La décision de l’Académie, prise le 16 janvier 1930 sur proposition du diplomate et académicien Jules Cambon, entend honorer le centenaire de la prise d’Alger (1830-1930). La Troisième République, alors en pleine exaltation coloniale, multiplie les commémorations. Rivet, lui, préfère la désacralisation. « Les poètes n’ont pas besoin d’être encouragés », écrit-il : « ils font ça d’eux-mêmes, à plume que veux-tu ». L’ironie fuse : ces académiciens croient qu’un prix de 4 000 francs suffira à transformer la conquête d’un peuple en inspiration lyrique.
Rivet se plaît à imaginer les candidats « jetant leurs cheveux en arrière et prenant leurs dictionnaires de rimes ». Suit une anthologie volontairement grotesque : la comtesse de Noailles, avec ses vers martiaux – « Alger vivait, vierge et rebelle » – incarne la ferveur mondaine ; Paul Fort, « prince des poètes », transforme la guerre en chansonnette : « Dansons, mignonne ! Dansons ! ». Quant à Paul Valéry, il n’aurait encore livré qu’un brouillon absurde : « Je sens en moi mollir autour de la bouée ». Rivet feint la déférence : « Douze jeunes poètes attentifs attendaient dans l’antichambre du maître ». On croirait lire un rapport d’Académie, mais la parodie dégonfle toute prétention.

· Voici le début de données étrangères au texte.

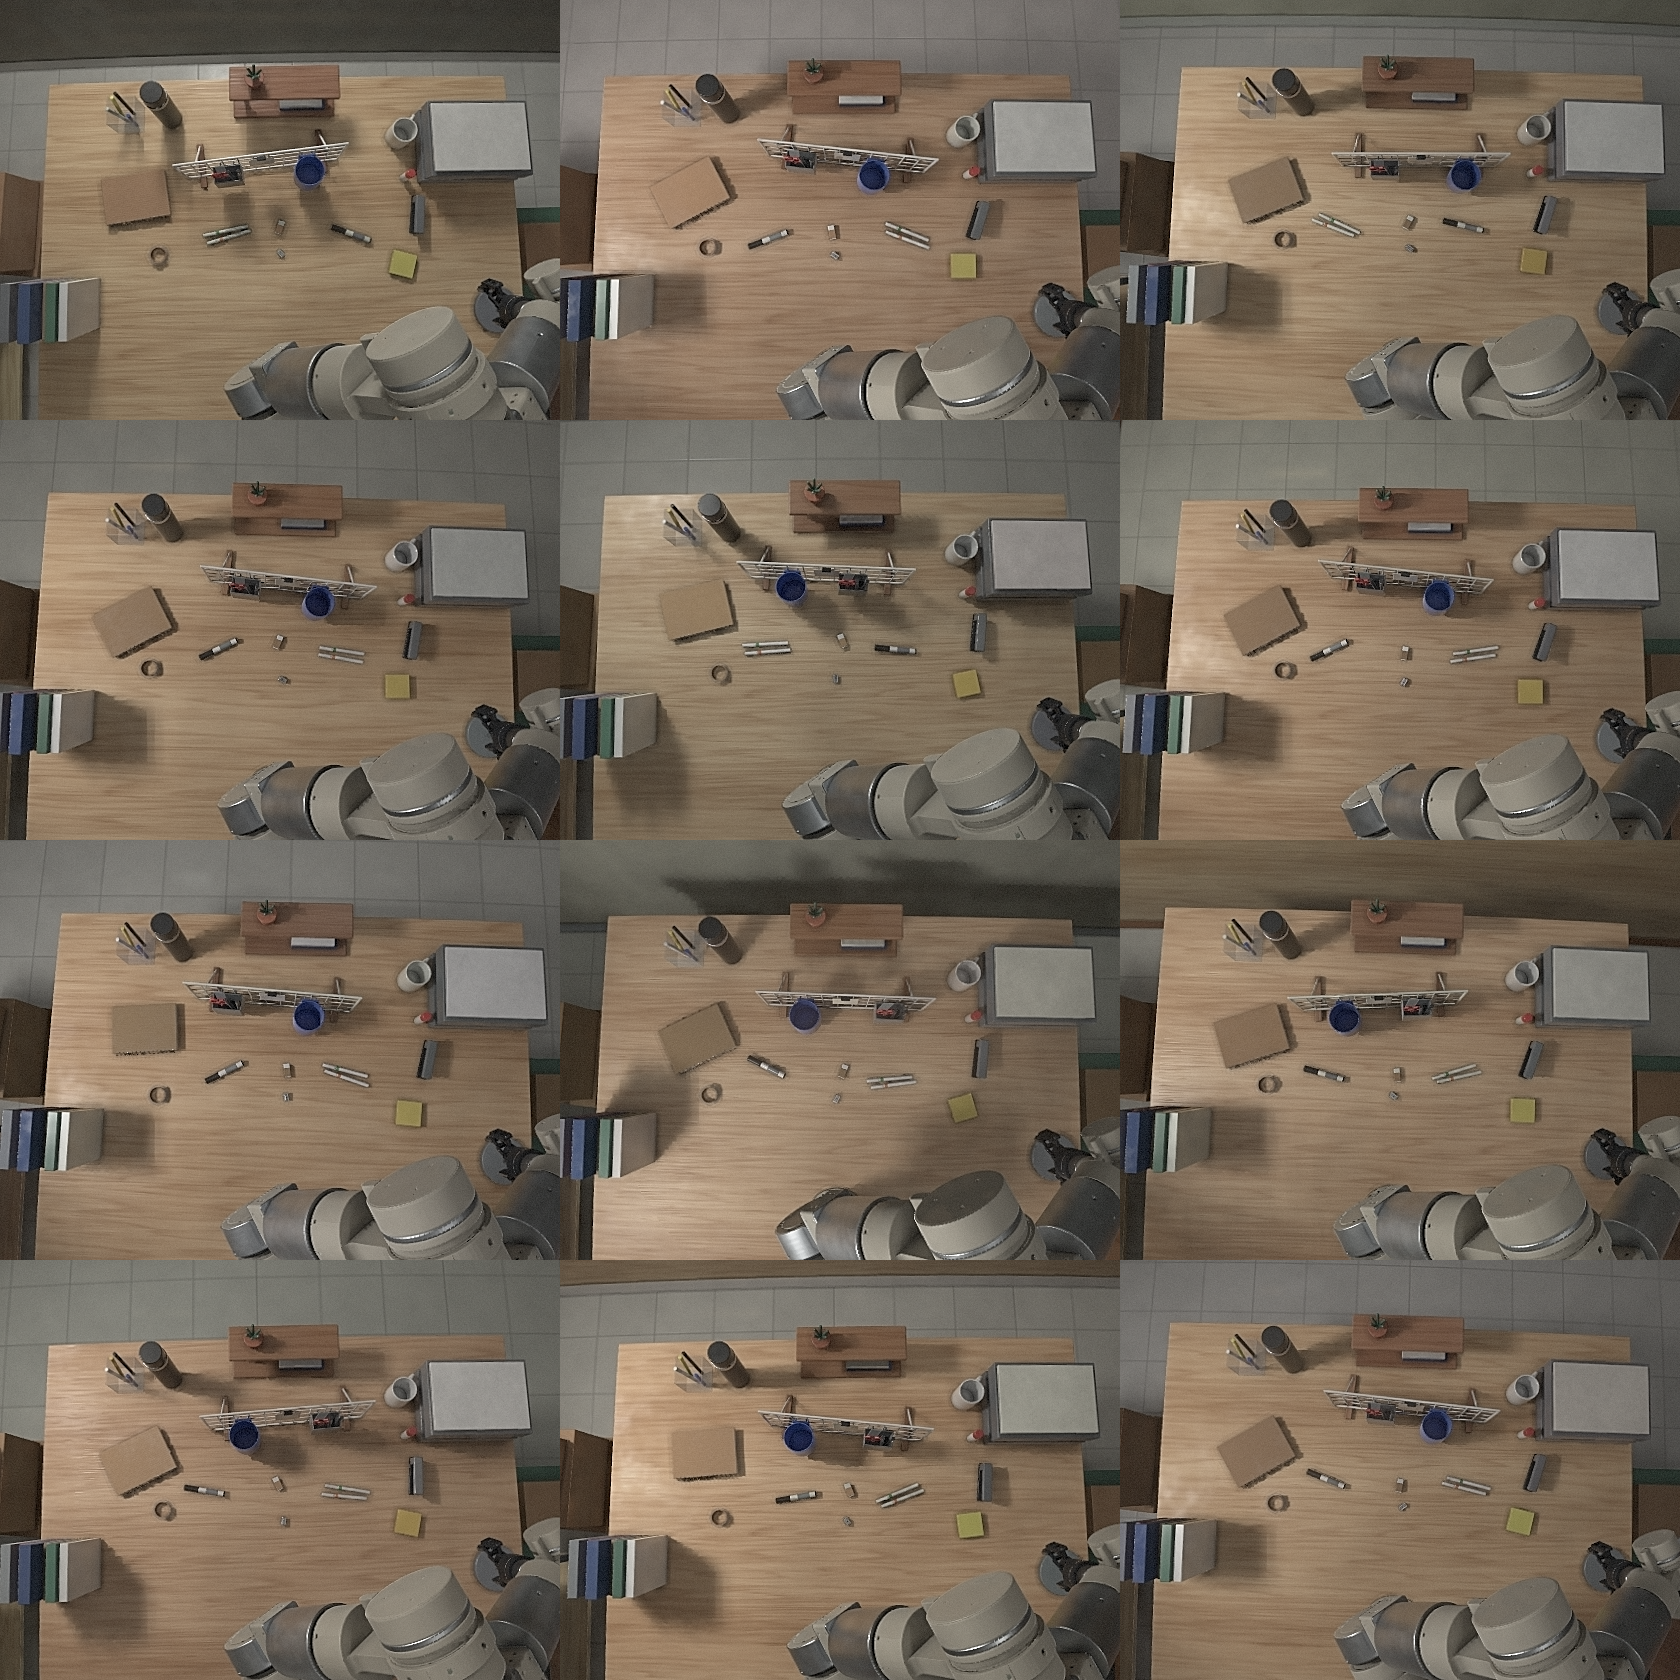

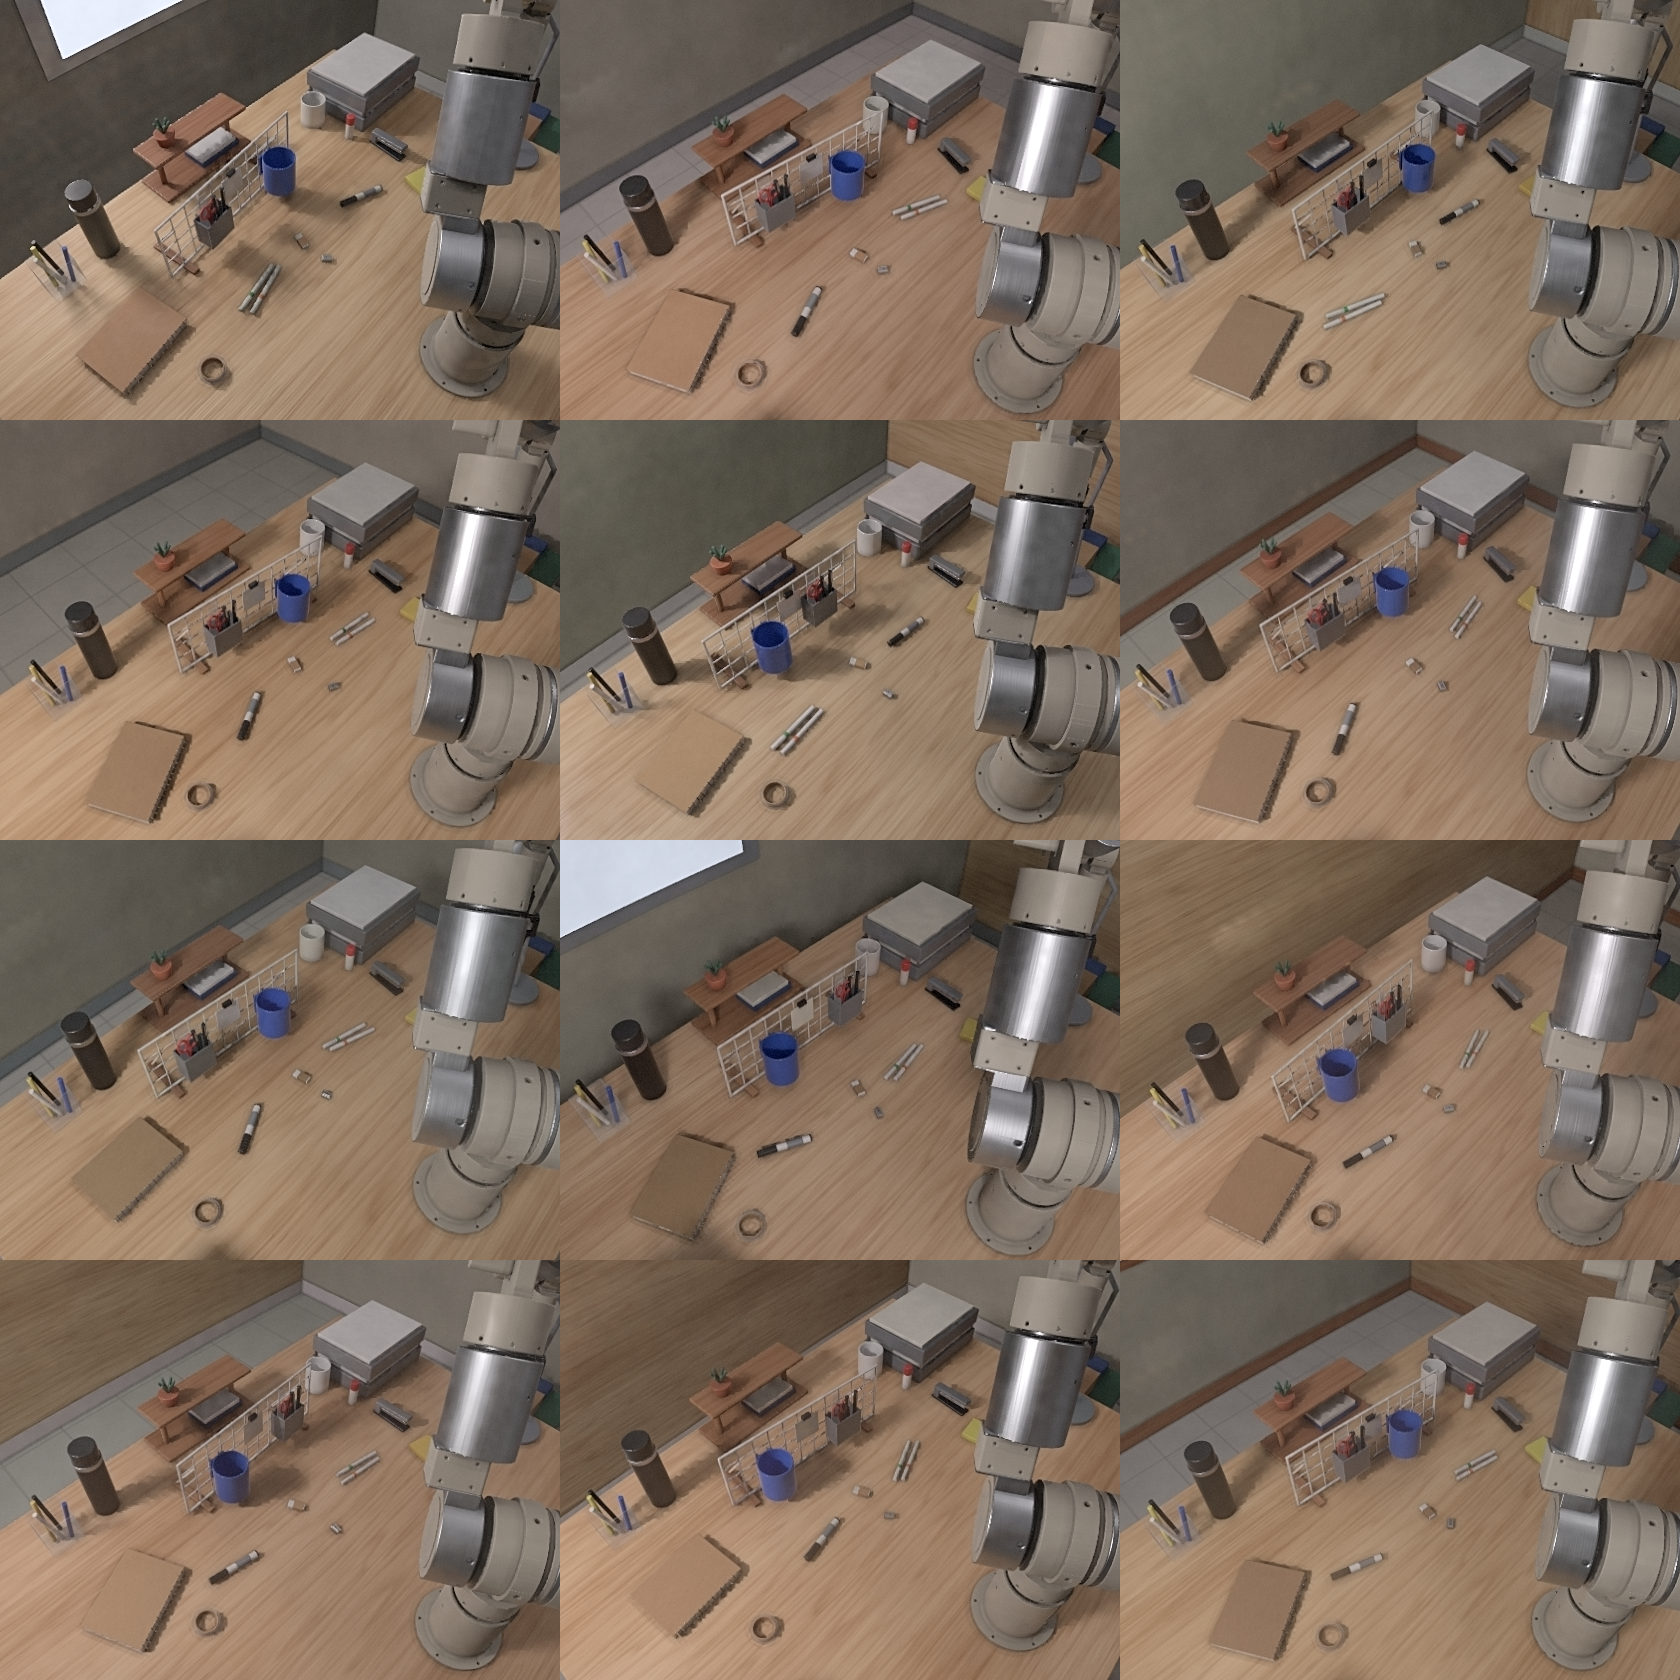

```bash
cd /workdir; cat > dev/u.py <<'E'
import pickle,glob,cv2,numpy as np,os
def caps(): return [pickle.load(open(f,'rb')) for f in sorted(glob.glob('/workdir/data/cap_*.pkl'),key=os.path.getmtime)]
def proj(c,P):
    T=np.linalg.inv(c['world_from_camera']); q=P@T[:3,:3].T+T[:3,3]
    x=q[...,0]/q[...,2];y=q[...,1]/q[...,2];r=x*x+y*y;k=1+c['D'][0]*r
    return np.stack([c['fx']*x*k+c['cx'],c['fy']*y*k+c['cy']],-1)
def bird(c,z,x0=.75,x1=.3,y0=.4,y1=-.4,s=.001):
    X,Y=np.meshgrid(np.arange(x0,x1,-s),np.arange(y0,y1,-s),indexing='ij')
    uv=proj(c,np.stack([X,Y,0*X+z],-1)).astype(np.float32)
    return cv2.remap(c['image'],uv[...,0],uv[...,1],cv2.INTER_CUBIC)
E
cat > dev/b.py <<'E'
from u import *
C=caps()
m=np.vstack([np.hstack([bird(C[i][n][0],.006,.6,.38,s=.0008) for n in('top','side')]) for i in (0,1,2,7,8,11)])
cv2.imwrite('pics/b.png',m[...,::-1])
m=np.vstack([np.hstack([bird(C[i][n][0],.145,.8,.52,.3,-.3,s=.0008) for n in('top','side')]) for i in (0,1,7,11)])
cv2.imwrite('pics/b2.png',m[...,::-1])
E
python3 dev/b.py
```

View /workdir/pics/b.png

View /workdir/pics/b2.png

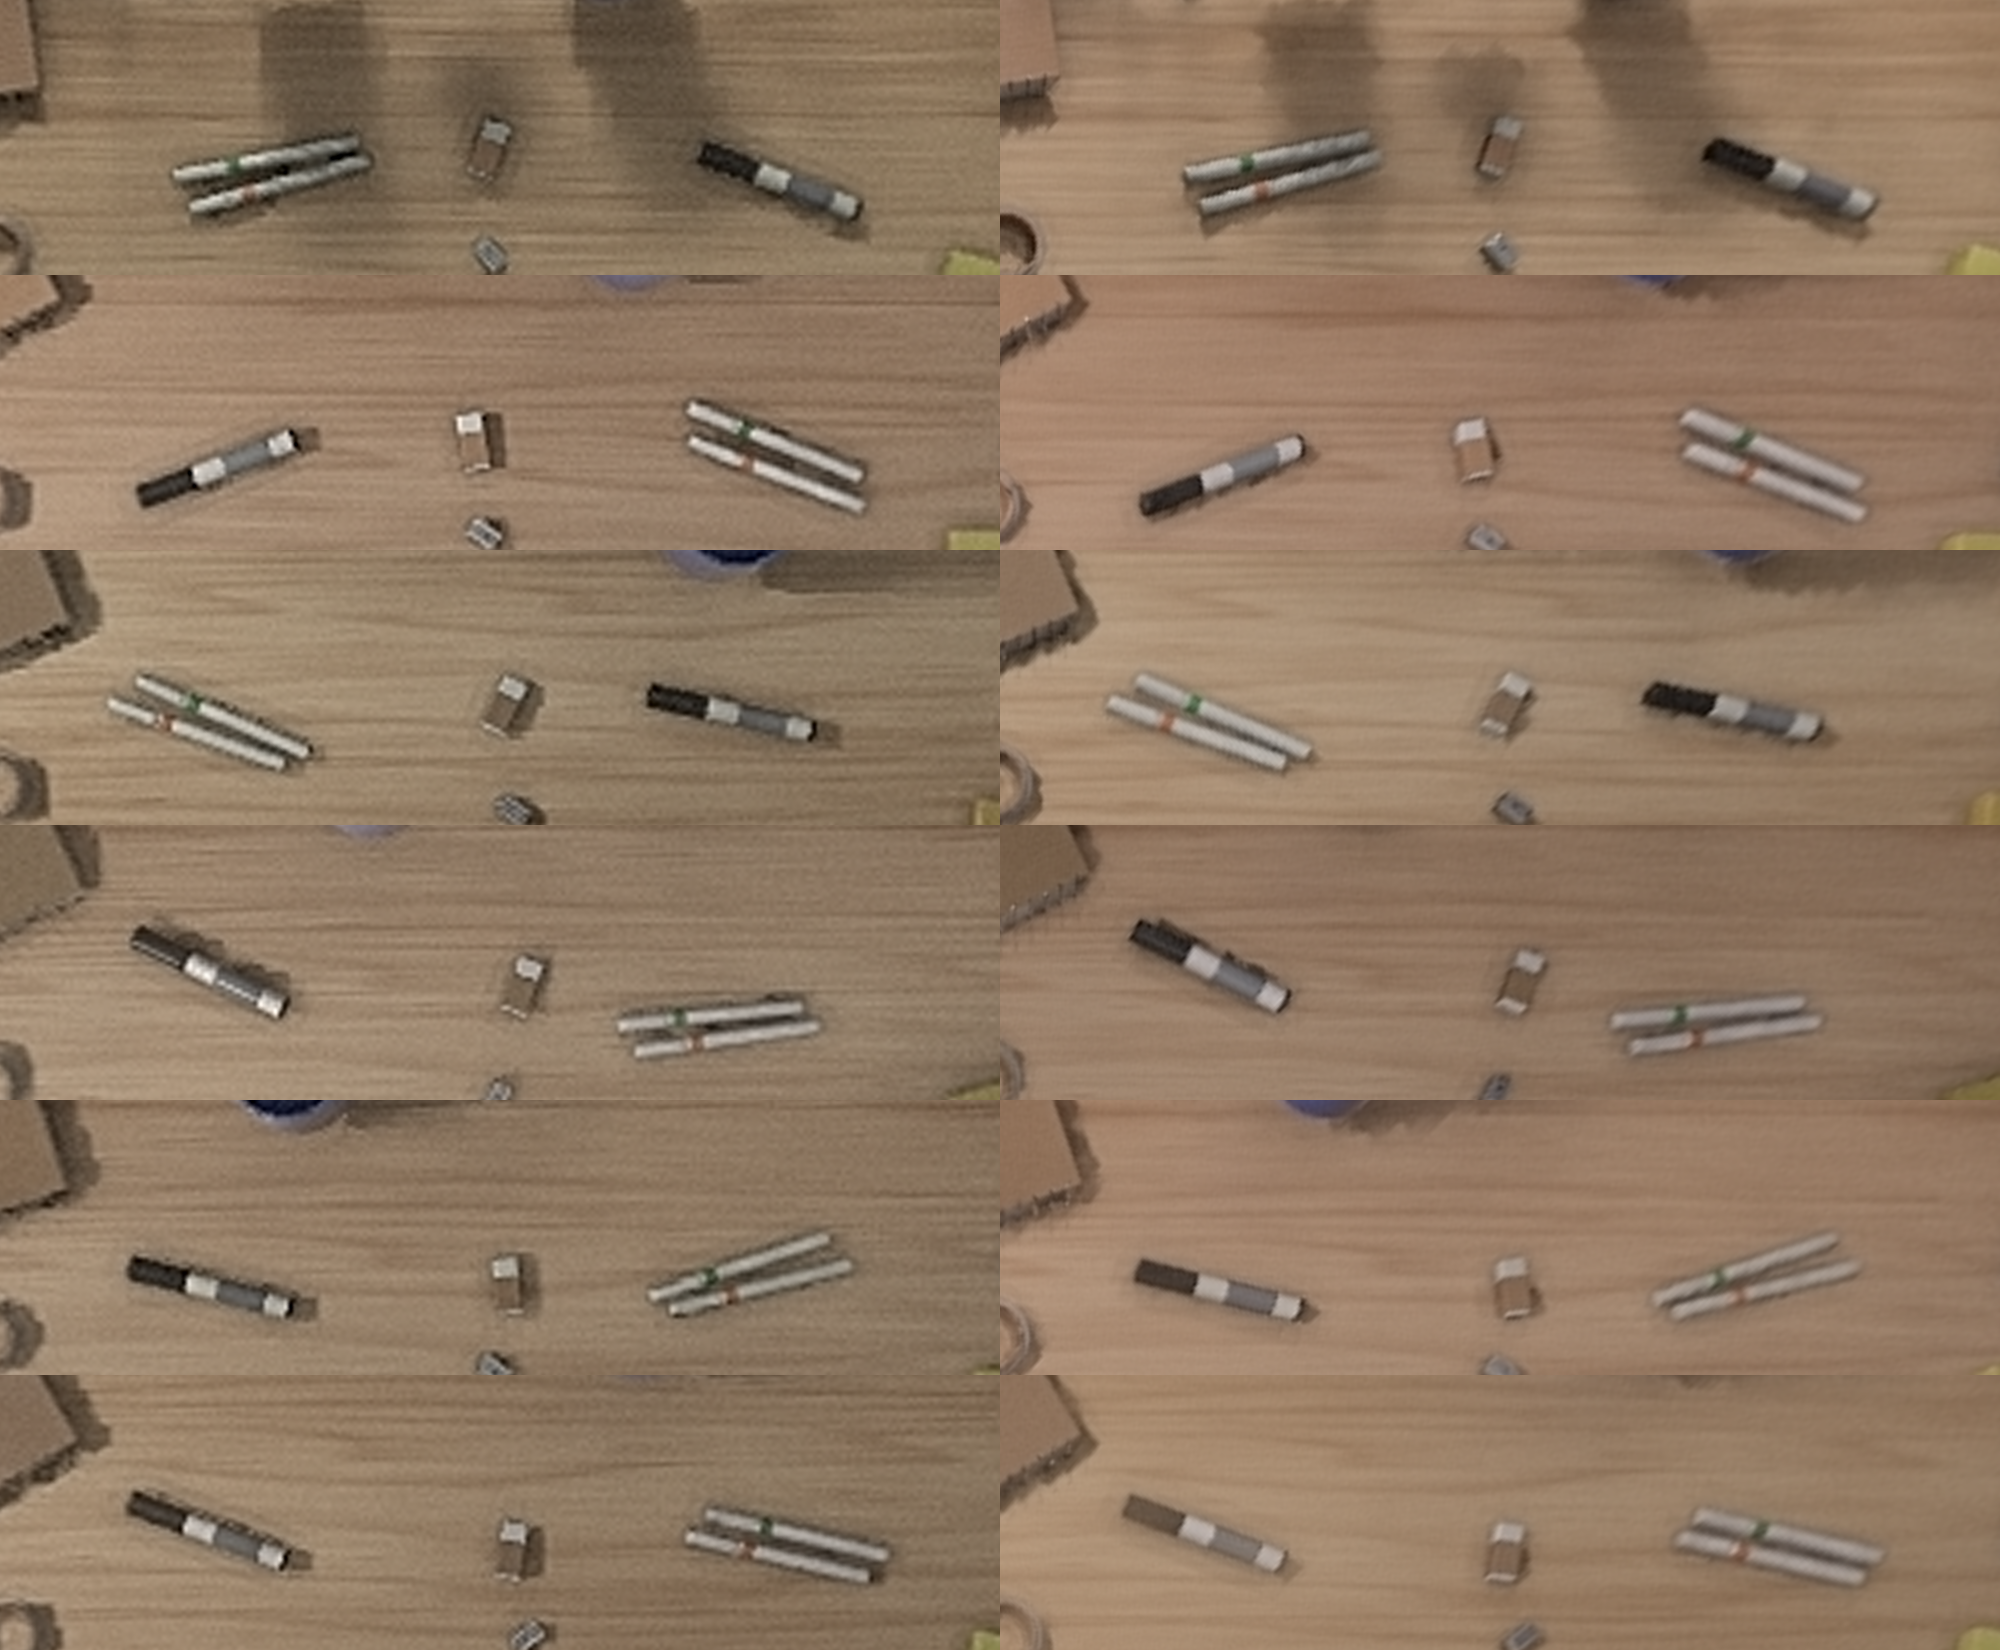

Le plus savoureux est la mention de Max Jacob, supposé lui aussi s’essayer au genre : « Arrosoir, arrosoir ! Pomme de terre ! ». Sous la moquerie, Rivet rend hommage à la liberté dadaïste : face à la pompe académique, l’avant-garde répond par l’absurde.
En 1930, la France coloniale se célèbre elle-même : l’Exposition de 1931 est déjà dans les cartons, Alger prépare ses fêtes du centenaire. Le Canard, fidèle à son antimilitarisme et à son humour laïque, s’en tient à distance. Rivet n’a pas besoin de dénoncer frontalement le colonialisme : il lui suffit d’en souligner le ridicule bureaucratique, cette propension à récompenser des odes aux canons sous couvert d’harmonie.
L’article s’achève sur une ultime pirouette : « Il faut reconnaître que tout ceci honore grandement l’Algérie et le peuple français. » Derrière l’ironie, la lucidité : c’est bien d’« eux-mêmes » que les académiciens se félicitent, transformant la conquête d’Alger en sujet d’émulation littéraire. Rivet, en bon satiriste, répond par la poésie de la dérision.
Sous sa plume, la colonisation devient un concours de vers, et la gloire impériale un concours d’absurdités. Entre Cambon, diplomate colonial, et Rivet, moqueur du Canard, deux visions de la France s’affrontent : l’une, sûre de sa mission civilisatrice ; l’autre, sceptique et rieuse, pour qui le patriotisme n’est jamais qu’un effet d’optique.